O Charlie é mais sexy que o Carlos
Já se escreveu tudo o que havia para escrever sobre o ataque terrorista à revista Charlie Hebdo, pelo que não vale a pena estar aqui a escrever sobre o assunto.
Vale a pena, para mim, escrever sobre dois temas relacionados, nenhum deles propriamente novidade aqui na chafarica.
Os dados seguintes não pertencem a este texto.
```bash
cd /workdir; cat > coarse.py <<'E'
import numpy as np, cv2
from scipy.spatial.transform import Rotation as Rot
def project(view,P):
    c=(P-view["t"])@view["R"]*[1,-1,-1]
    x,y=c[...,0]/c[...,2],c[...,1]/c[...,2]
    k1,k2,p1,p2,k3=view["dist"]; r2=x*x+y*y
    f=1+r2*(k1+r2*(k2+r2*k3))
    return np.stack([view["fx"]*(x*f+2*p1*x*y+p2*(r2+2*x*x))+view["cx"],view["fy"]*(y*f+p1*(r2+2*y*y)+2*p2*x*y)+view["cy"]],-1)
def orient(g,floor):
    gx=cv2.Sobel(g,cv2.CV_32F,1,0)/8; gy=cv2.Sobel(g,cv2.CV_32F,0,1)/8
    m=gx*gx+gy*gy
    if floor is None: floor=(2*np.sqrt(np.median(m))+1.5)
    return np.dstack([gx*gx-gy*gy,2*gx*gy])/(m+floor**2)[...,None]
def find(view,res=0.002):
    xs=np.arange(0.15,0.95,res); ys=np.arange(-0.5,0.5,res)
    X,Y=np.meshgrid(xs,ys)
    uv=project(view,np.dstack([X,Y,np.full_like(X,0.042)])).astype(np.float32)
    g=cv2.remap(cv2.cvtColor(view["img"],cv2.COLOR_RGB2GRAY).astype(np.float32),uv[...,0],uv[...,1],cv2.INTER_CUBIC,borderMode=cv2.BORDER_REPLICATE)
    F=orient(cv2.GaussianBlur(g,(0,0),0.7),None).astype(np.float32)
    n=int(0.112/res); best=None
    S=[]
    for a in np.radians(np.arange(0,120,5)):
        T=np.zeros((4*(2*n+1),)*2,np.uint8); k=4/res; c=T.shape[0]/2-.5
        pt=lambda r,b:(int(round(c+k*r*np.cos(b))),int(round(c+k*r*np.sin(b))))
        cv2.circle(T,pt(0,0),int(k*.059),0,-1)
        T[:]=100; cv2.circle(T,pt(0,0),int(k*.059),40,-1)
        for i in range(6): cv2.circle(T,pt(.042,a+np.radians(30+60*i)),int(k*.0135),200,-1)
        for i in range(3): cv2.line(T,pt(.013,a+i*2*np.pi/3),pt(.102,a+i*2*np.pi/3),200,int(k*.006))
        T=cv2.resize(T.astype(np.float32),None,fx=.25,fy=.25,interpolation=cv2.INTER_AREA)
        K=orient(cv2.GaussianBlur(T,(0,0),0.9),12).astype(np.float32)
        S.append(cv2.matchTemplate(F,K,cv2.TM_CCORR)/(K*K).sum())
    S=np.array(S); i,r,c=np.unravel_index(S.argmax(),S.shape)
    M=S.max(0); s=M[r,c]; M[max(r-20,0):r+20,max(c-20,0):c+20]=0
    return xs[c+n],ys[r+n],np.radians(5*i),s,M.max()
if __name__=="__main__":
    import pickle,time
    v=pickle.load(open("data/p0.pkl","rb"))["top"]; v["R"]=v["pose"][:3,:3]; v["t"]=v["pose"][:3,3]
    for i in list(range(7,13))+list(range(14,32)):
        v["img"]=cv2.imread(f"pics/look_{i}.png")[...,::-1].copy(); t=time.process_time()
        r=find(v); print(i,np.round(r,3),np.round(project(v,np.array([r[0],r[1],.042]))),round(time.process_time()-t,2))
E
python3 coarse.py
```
A primeira, e mais rápida, tem a ver com a forma como tive conhecimento do que estava a acontecer. Pelo Twitter, evidentemente, uma boa hora e meia (para ser simpática) antes de ver a coisa referida em qualquer órgão de comunicação social tradicional. Ao longo do dia (e do dia seguinte e, provavelmente hoje também), sempre me mantive actualizada pelo Twitter, e sempre soube mais e mais cedo do que teria sabido se tivesse acompanhado a coisa de outra forma. Não é novidade, mas fica a nota.
A segunda tem a ver com a quantidade de "Je suis Charlie" que vi espalhados pelo Facebook e pelo Twitter e pelos Blogs e pelos jornais e em todo o lado. Muito bem, acho lindamente que nos solidarizemos com as vítimas do ataque. Quer as vítimas humanas quer as não humanas (a liberdade de expressão, a liberdade de imprensa, o islão, etc....).
Mas gostava que, além de serem Charlie, as pessoas também fossem, no seu dia-a-dia, sem ser preciso que morra gente, Carlos.
É que defender a liberdade de expressão e a liberdade de imprensa lá nas franças é fácil, e bonito, e hipster (e importante), mas mais difícil é fazê-lo no seu dia-a-dia, por estes lados.
Ao longo dos anos que levei a gerir serviços de user generated content foram inúmeras as tentativas de remoção de opinião alheia, com que não se concorda. Não havia semana em que não se recebesse um mail, a pedir para que se removesse a Homepage A, o Blog B, ou o comentário C porque aquilo que lá estava escrito insultava (o autor do mail, o seu partido, a sua religião, a sua empresa, a sua mulher, a vizinha, o gato, o cão, whatever).
As pessoas gostam muito da liberdade de expressão, desde que a liberdade expresse opiniões politicamente correctas e com as quais estejam de acordo. É fácil defender a liberdade de expressão, assim. Difícil é quando não concordamos.
Portugal é uma democracia muito nova. Demasiado nova. Longe de estar amadurecida. Um programa como o do Jon Stewart, o do Stephen Colbert, o do Bill Maher, ou mesmo o do John Oliver seria impossível em Portugal. Não só isto é muito pequenino e toda a gente conhece toda a gente, mas também não temos maturidade democrática para conviver pacificamente com a mordacidade que pode morder-nos os calcanhares.
Pior ainda quando as coisas não são feitas às claras. Não há um mail, há um telefonema, para pessoas, a exigir que se apague isto ou aquilo ou aqueloutro, com ameaças veladas, mas com um sorriso nos lábios.
Gostava muito que todos os Charlie que nasceram ontem, pudessem ser mais Carlos, no seu dia-a-dia.